UCLA Health Sciences Media Relations, UCLA
Do astronauts’ brains get bigger in space?
The answer may be found in 10 small containers of human brain cells on board a SpaceX spacecraft that is scheduled for blast off Dec. 5 for a 16-month voyage to the International Space Station as part of joint project between UCLA and the NASA Ames Research Center.
Astronauts on long-duration space missions frequently develop “intracranial hypertension,” or high pressure within the skull, said Araceli Espinosa-Jeffrey, a neurochemist at UCLA’s Intellectual and Developmental Disabilities Research Center in the Jane and Terry Semel Institute for Neuroscience and Human Behavior. Espinosa-Jeffrey is leading the experiment that will measure how these cells behave in a microgravity environment.
The poorly understood condition, first observed in 2005, causes headaches and vision changes resulting from pressure on the eyeballs, Espinosa-Jeffrey said. The symptoms, which have sometimes persisted after astronauts return home, would pose a potential problem for a years-long space journey such as a mission to Mars.
Some scientists think the weightless environment causes shifts in the protective fluid surrounding the brain and spinal cord. Espinosa-Jeffrey has a different theory: microgravity kicks certain brain cells into overdrive, causing them to multiply and secrete fatty acids at a rate not seen on Earth. In other words, astronauts return home with more brain cells than when they left.

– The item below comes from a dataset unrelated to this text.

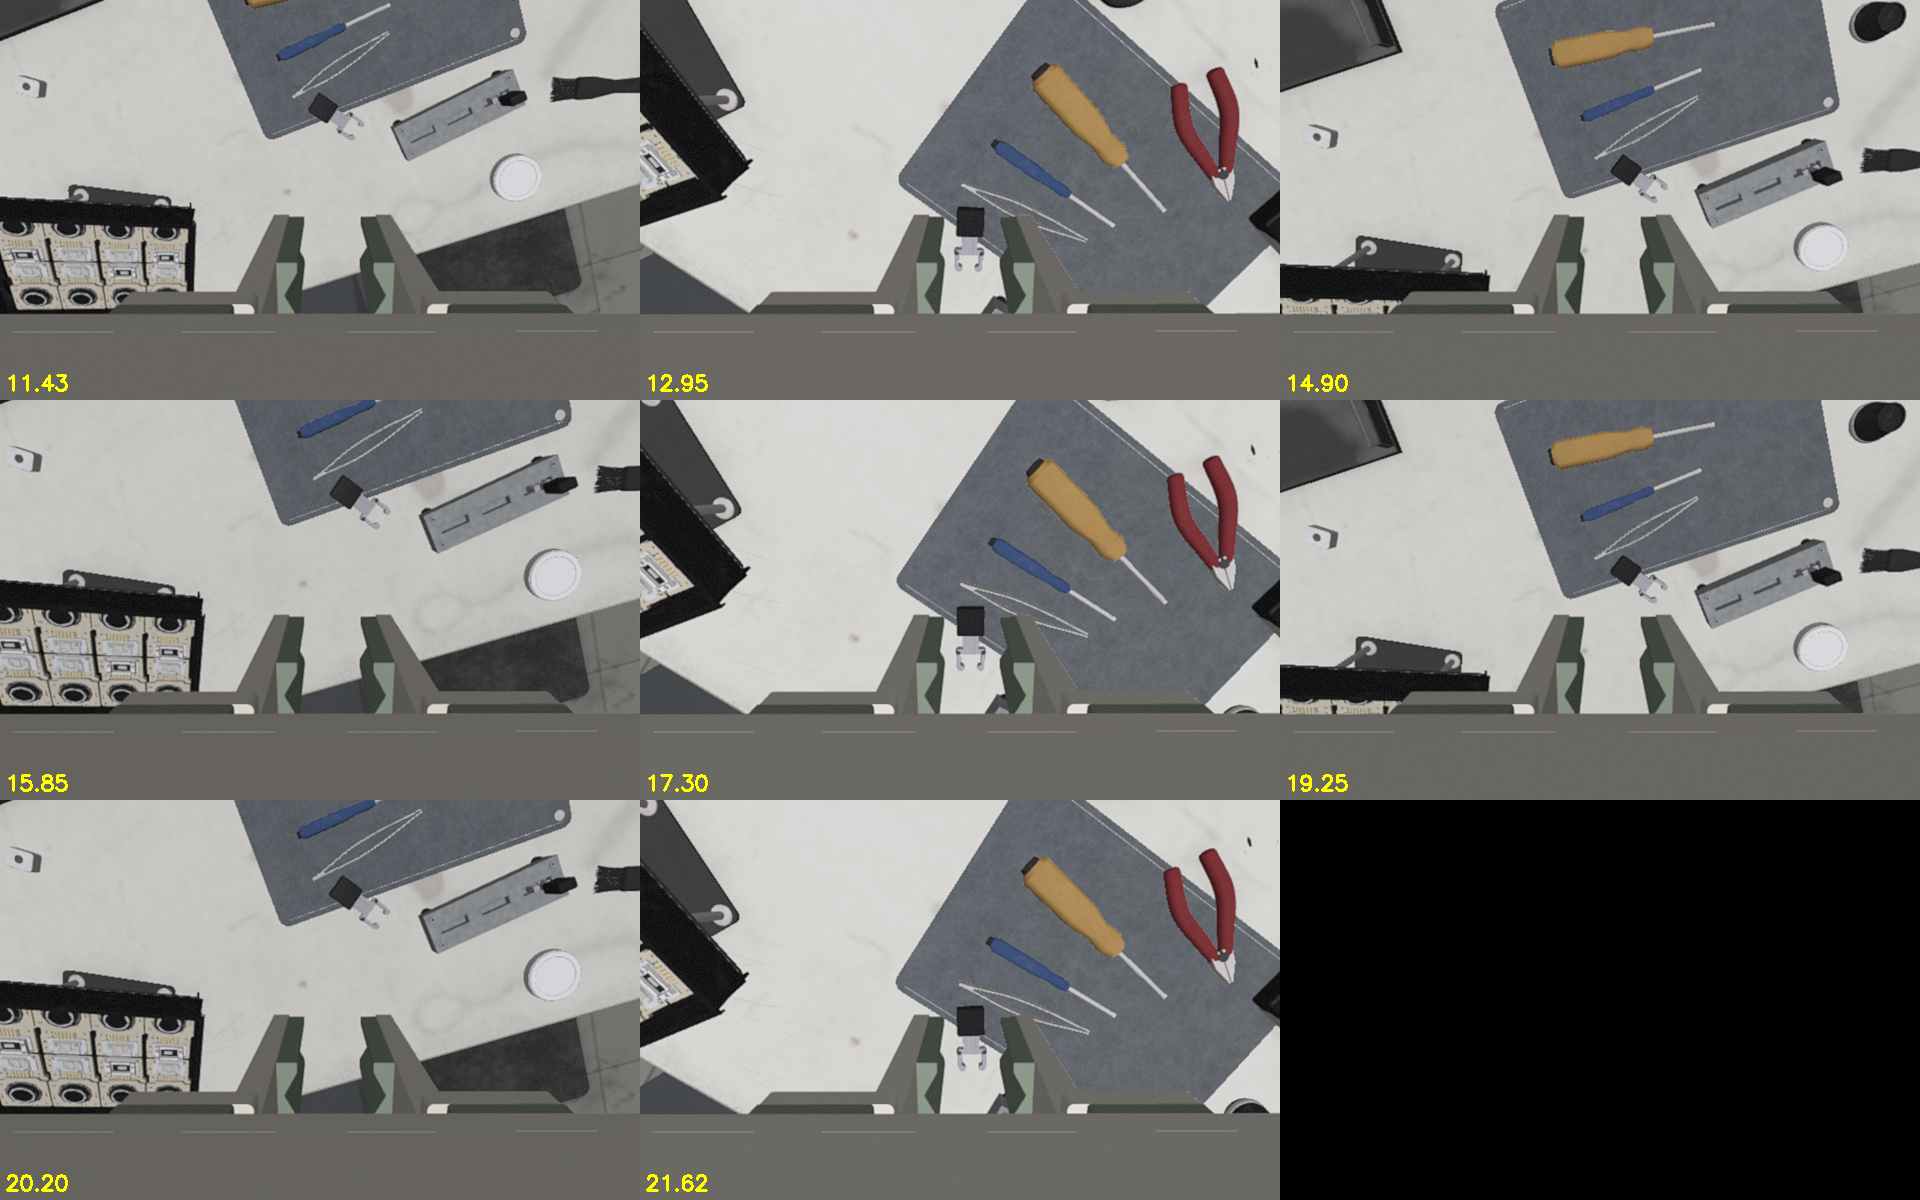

“We have evidence that simulated weightlessness in the lab increases the number of neural stem cells and the cells that make myelin,” Espinosa-Jeffrey said. “Now, we want to ascertain the impact of real microgravity in space on the cell cycle.”

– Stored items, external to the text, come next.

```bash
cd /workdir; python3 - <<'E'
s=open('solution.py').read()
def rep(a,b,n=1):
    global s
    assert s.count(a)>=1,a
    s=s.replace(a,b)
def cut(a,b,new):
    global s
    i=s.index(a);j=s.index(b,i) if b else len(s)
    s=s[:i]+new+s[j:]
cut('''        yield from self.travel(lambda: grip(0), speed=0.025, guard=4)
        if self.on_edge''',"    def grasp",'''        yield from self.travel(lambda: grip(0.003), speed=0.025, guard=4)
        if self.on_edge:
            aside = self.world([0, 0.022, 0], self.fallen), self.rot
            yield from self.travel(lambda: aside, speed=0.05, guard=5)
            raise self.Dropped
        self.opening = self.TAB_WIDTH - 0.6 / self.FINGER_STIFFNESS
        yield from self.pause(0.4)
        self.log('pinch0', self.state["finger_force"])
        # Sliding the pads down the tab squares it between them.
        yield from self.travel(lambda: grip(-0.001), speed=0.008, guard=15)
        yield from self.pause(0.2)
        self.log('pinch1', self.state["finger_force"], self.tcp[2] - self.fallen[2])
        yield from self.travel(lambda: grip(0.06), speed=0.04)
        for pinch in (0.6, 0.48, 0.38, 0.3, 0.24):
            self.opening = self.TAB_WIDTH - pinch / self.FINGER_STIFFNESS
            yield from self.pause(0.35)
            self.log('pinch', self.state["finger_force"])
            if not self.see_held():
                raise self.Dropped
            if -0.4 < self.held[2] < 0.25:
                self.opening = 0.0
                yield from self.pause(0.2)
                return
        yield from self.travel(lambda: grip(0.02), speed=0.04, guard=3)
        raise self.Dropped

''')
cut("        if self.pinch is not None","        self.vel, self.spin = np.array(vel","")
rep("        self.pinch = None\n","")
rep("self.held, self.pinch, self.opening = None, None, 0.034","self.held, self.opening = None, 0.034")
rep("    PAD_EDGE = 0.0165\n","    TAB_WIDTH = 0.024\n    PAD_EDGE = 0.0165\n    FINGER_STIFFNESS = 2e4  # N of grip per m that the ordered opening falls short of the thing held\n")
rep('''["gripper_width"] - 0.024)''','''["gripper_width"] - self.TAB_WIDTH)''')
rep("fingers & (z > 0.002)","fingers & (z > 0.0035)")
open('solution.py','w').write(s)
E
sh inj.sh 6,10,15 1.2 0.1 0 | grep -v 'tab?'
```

How microgravity affects our cells
For 35 years, Espinosa-Jeffrey has studied oligodendrocytes, a type of brain cell that forms myelin, the protective coating for nerve cells that supports the fast travel of electrical impulses. In brain trauma and certain diseases, such as multiple sclerosis, myelin is destroyed or disrupted, resulting in disability.
But what if cells that make myelin could be transplanted into patients, replacing the myelin they’ve lost to disease? In previous research, Espinosa-Jeffrey and the late Jean de Vellis, who was a neurobiologist at the Semel Institute, demonstrated a promising early step: immature oligodendrocytes transplanted into animals became part of the host animals’ central nervous system.
Espinosa-Jeffrey and de Vellis found that if they exposed immature oligodendrocytes to simulated microgravity in the laboratory, these “primed” cells matured, proliferated and secreted fatty acids faster than unprimed cells, suggesting a method for producing healthy cells in quantities large enough for transplantation.
To prepare for her new experiment, Espinosa-Jeffrey has been coaxing her lab-grown cells to thrive in space without the regular tending by researchers that they would receive back on Earth. With the right conditions, the cells can last more than 52 days, roughly the time required travel to the space station and back.
Upon splashdown in the Pacific Ocean, Espinosa-Jeffrey and her students will collect the cells and place them in a “welcoming culture medium” that will offer all the necessary nutrients to recover from the impact of landing and the five weeks in space.
“The absence of gravity presents a unique opportunity to gain new insights into basic neural biology and function,” Espinosa-Jeffrey said. “I believe that our cells in microgravity may produce molecules that are not possible to make in normal gravity.”